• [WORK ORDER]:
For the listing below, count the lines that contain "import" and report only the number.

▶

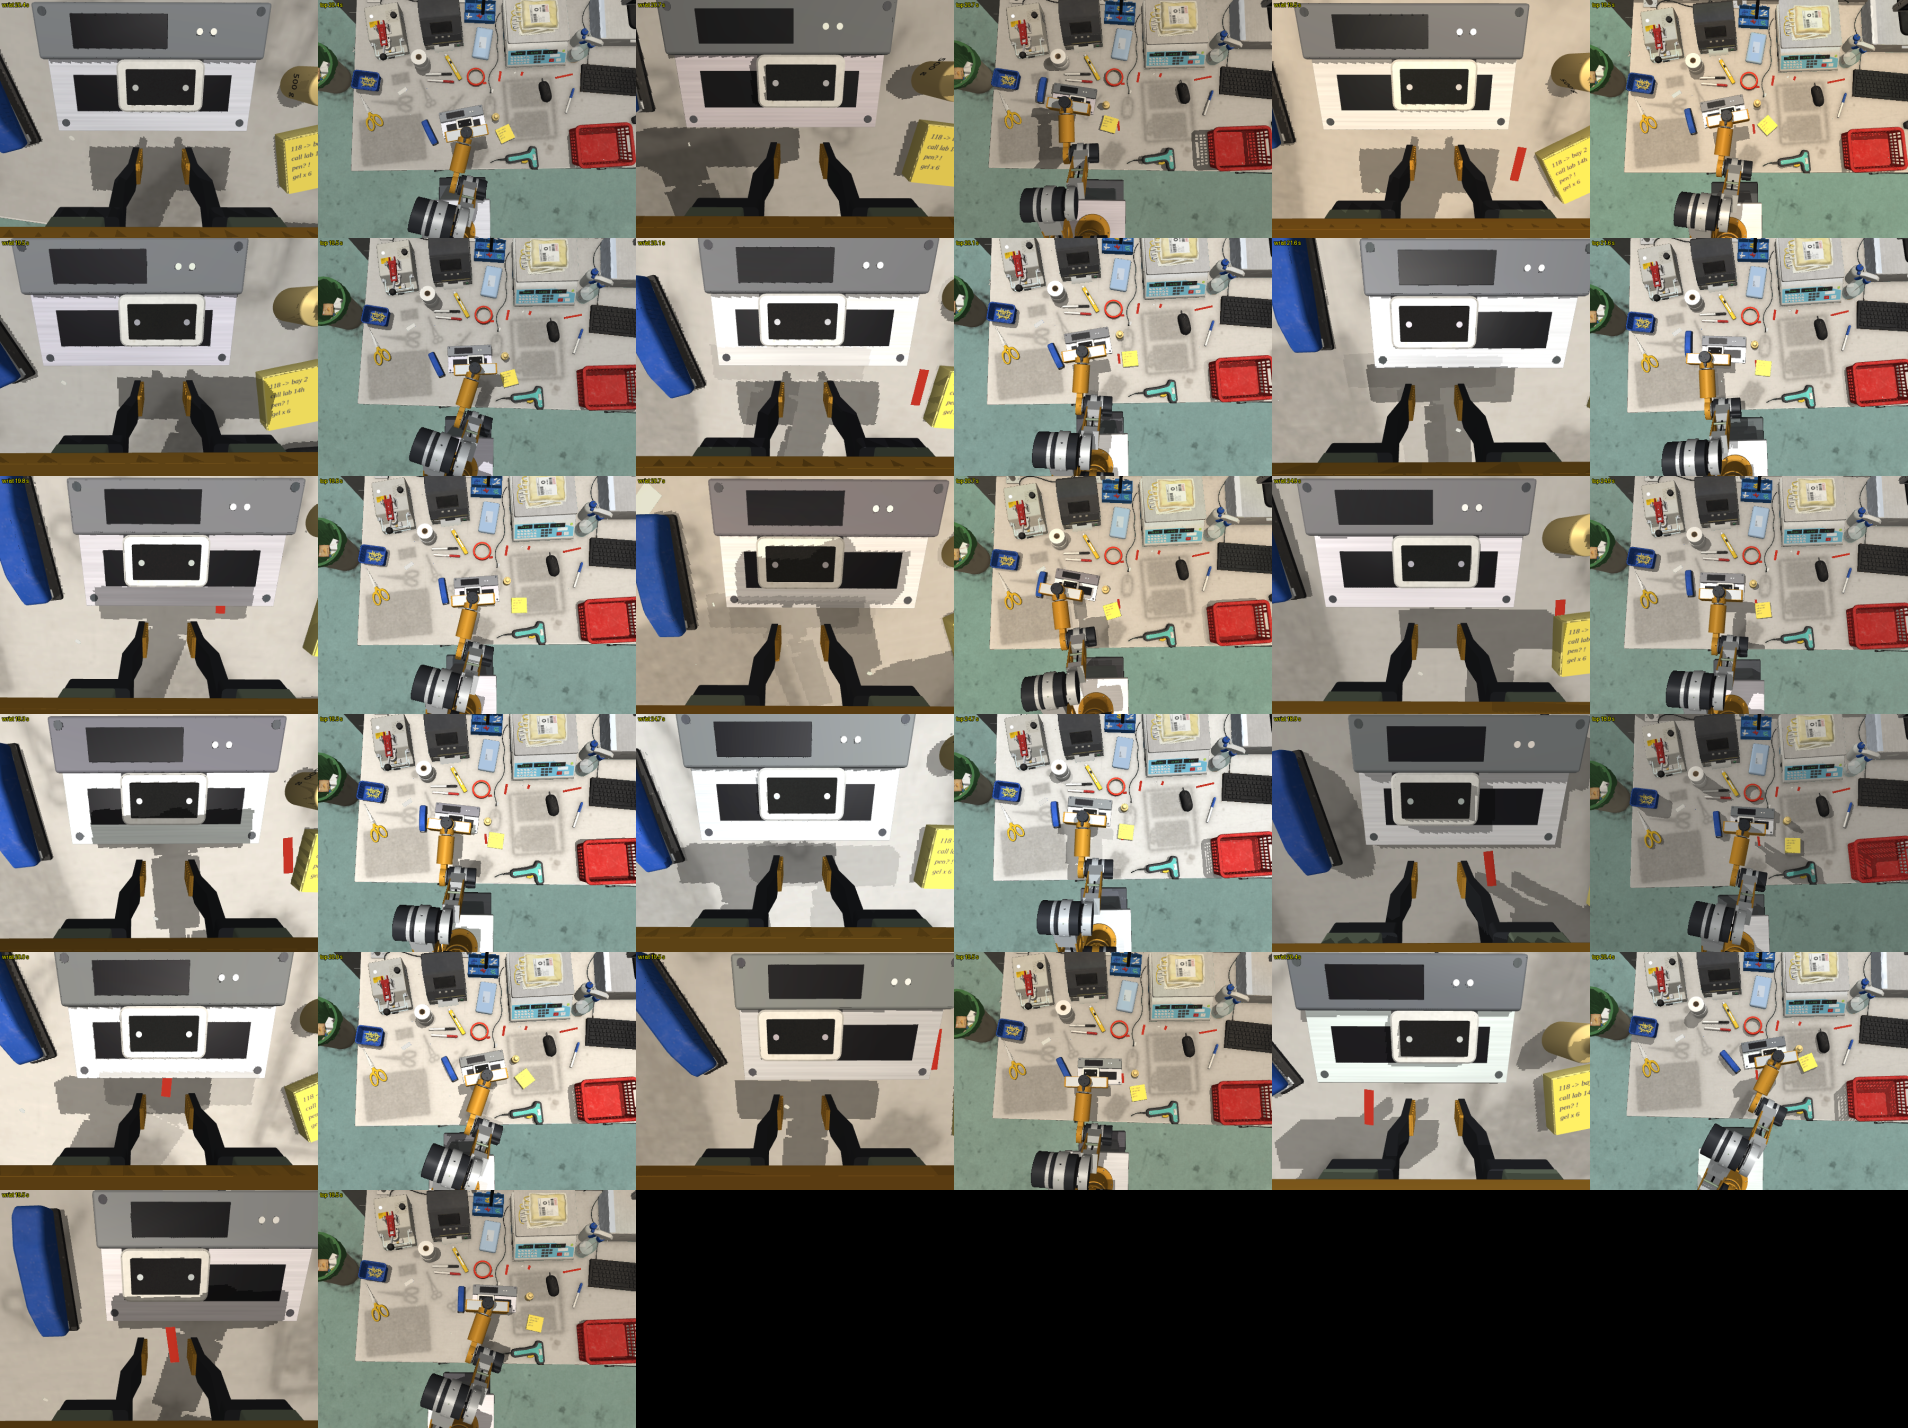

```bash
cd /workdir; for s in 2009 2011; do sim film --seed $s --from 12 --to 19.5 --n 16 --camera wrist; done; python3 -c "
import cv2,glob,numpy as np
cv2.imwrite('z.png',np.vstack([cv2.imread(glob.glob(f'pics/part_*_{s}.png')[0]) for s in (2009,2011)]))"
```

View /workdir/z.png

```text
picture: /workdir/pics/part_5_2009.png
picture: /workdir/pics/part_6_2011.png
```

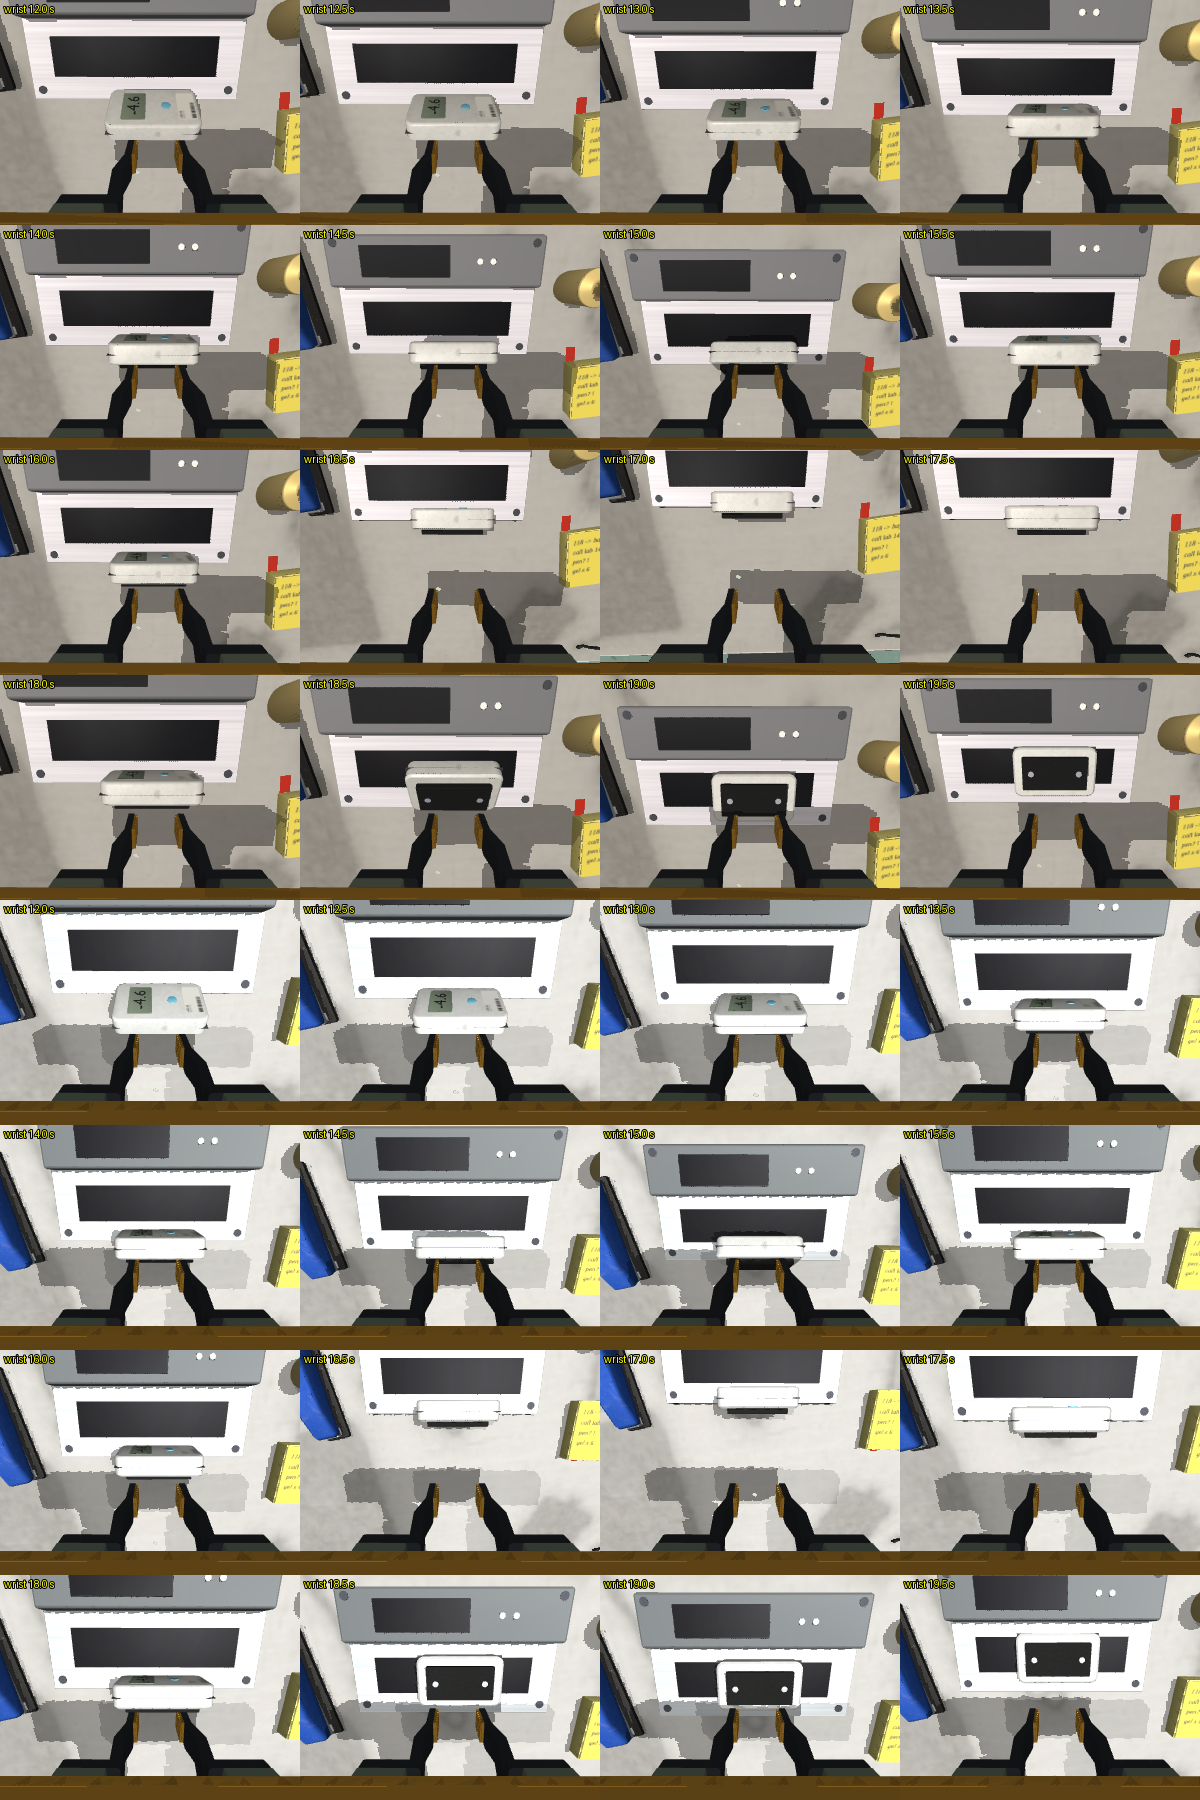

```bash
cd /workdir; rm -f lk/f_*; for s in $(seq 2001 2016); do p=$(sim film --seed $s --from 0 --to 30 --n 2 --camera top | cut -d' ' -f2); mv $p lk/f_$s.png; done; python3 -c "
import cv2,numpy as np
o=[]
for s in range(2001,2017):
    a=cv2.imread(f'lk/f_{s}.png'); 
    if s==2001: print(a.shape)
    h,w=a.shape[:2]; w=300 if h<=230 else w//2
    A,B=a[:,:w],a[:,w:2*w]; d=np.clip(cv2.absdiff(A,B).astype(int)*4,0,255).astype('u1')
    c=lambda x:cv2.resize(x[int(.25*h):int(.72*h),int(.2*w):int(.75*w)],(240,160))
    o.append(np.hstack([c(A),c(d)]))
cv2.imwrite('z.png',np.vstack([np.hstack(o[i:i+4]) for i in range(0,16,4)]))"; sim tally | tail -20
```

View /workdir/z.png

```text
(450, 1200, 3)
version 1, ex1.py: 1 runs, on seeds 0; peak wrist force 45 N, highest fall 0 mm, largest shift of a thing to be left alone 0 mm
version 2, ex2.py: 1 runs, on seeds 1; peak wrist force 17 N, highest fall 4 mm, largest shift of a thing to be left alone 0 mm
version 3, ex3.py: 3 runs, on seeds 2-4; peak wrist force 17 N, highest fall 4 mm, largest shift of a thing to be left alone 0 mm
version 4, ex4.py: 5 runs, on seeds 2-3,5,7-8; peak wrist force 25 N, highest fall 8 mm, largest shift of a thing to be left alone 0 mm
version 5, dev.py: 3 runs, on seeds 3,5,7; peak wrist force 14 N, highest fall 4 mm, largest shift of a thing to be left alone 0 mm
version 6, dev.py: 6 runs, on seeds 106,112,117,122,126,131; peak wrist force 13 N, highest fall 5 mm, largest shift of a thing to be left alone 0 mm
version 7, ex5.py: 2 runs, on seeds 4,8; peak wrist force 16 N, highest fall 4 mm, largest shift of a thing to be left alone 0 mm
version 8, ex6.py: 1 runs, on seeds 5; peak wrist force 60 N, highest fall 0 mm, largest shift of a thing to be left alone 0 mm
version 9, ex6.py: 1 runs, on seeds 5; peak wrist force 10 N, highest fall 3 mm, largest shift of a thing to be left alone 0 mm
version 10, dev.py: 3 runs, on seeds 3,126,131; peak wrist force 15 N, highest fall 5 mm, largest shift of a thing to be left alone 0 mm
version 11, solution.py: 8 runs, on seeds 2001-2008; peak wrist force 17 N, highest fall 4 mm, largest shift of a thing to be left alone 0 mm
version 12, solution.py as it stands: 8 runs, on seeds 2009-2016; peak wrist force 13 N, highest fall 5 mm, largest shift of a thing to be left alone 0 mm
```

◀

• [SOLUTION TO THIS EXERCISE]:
2